Marcia at Frugal Healthy Simple recently wrote an excellent, heartfelt post about the Food Pyramid, and how, basically, it's just wrong. It contains too many grains, not enough proteins and fats, and far too many carbs. It's an improper mix of dietary inputs.
But it's worse than just being wrong. When the Food Pyramid came out some twenty years ago, people followed it. Marcia included. And with reason: after all, isn't the government here to help? It has our best interests at heart, right?
Right?
Now that more and more of us know the Food Pyramid's wrong, many of us can't help but wonder: were all our efforts to lose weight, and all those years struggling with our diet and with excess body fat... were we sabotaging ourselves all along by eating too many carbs? As our own government instructed us?
I think you'd be completely justified for being angry.
Granted, people--and governments--make mistakes. And the scientific consensus on many, if not most, issues is in a constant state of flux and iteration. In fact, I'm working on a post right now about the various health and dietary myths that have been thoroughly debunked over the past few decades (the Food Pyramid's "six servings of healthy whole grains per day!" is just one of many), and it really makes you wonder: how many things out there do we believe are true that we just haven't debunked yet?
Think about this for a few minutes and it will make you very humble, not just about government dietary guidelines, but about most the things we think we know. This is the reason Marcia's post--and the entire Broken Food Pyramid debate--resonates with me.
There's often a process of consensus-building that makes some subject domains, dietary science included, appear more "decided" than they really are. In fact, we see consensus thinking in many areas: economics, investing, the social sciences, and not to mention in ideologically contentious domains like climate change, environmental policy, trade policy, tax policy and so on.
But just because elite "experts" reach a consensus and hand it down to us doesn't mean things are as conclusive as they appear.
Worse, even after thinking begins to change in a given domain, the overall scientific consensus lags this change in thinking--often by years, even decades.
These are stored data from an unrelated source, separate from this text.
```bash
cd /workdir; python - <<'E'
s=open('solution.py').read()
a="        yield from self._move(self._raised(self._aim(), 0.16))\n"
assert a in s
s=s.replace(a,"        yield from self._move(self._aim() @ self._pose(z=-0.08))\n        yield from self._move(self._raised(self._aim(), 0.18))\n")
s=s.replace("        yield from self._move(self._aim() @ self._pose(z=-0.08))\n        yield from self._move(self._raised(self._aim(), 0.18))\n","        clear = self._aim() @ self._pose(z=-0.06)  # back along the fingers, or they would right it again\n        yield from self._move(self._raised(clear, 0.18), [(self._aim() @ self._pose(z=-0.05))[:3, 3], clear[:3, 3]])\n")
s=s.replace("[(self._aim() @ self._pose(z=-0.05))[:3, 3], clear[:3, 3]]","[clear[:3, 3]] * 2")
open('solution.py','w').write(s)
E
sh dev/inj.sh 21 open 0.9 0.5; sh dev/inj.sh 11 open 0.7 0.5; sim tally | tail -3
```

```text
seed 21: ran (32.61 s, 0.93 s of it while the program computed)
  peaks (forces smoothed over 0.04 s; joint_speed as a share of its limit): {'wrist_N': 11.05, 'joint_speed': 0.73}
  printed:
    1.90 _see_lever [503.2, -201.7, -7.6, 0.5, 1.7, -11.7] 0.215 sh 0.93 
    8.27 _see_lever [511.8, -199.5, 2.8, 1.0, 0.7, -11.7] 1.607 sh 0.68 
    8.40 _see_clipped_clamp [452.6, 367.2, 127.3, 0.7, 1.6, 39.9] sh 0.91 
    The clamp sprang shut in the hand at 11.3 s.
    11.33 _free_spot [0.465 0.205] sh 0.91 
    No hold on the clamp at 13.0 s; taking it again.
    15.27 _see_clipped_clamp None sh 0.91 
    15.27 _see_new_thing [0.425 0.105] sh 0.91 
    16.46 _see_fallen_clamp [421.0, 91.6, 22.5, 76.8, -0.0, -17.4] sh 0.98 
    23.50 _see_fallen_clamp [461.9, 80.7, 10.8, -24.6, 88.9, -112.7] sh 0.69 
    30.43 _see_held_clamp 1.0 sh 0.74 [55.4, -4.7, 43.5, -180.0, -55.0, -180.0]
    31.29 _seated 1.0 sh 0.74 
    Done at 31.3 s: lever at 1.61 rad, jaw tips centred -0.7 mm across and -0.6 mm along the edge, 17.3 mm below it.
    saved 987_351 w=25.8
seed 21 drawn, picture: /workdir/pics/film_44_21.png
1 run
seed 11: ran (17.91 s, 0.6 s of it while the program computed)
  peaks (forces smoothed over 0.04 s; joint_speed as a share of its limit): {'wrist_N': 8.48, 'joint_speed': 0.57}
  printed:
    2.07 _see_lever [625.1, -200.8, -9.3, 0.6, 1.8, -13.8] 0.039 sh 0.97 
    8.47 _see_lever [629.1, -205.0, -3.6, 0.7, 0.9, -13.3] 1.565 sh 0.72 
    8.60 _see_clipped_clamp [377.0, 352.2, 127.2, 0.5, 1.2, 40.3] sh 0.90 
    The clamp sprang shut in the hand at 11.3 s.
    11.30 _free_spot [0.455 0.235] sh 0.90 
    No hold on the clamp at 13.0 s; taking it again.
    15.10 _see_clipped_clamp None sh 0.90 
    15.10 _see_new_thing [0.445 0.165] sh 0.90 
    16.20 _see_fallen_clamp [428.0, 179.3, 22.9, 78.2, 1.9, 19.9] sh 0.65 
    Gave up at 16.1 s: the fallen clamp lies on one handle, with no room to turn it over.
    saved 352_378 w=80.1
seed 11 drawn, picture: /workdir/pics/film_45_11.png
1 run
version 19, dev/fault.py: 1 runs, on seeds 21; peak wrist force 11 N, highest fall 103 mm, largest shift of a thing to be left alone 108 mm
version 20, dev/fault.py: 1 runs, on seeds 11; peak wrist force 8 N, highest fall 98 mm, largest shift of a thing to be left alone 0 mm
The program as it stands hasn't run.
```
And since government policy recommendations are determined by whatever consensus is in effect at the time they're created, it's the very last to adjust.
We're seeing this right now with the Food Pyramid. And the process is glacial, to put it diplomatically.
And in the meantime, citizens like Marcia and many, many others are coming to realize: they wished they'd never seen these guidelines when they came out twenty years ago.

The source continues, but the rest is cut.